The task of vision-and-language navigation in continuous environments (VLN-CE) aims at training an autonomous agent to perform low-level actions to navigate through 3D continuous surroundings using visual observations and language instructions. The significant potential of VLN-CE for mobile robots has been demonstrated across a large number of studies. However, most existing works in VLN-CE focus primarily on transferring the standard discrete vision-and-language navigation (VLN) methods to continuous environments, overlooking the problem of collisions.
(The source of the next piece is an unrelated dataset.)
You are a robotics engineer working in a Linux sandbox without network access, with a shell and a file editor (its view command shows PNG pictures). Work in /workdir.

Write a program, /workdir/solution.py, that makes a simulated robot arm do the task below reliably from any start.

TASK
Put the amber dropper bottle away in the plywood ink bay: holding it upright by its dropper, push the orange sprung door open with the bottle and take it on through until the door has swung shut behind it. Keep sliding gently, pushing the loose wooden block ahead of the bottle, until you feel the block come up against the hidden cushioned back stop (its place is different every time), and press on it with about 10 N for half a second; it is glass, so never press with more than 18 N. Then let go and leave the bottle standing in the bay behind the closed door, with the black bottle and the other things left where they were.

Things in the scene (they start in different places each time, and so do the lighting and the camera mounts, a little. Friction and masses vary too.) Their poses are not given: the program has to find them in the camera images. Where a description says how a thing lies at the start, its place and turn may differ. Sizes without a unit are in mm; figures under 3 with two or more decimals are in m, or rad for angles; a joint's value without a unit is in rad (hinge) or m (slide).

Such oversight often results in the agent deviating from the planned path or, in severe instances, the agent being trapped in obstacle areas and failing the navigational task. To address the above-mentioned issues, this paper investigates various collision scenarios within VLN-CE and proposes a classification method to predicate the underlying causes of collisions. Furthermore, a new VLN-CE algorithm, named Safe-VLN, is proposed to bolster collision avoidance capabilities including two key components, i.e., a waypoint predictor and a navigator. In particular, the waypoint predictor leverages a simulated 2D LiDAR occupancy mask to prevent the predicted waypoints from being situated in obstacle-ridden areas. The navigator, on the other hand, employs the strategy of `re-selection after collision' to prevent the robot agent from becoming ensnared in a cycle of perpetual collisions. The proposed Safe-VLN is evaluated on the R2R-CE, the results of which demonstrate an enhanced navigational performance and a statistically significant reduction in collision incidences.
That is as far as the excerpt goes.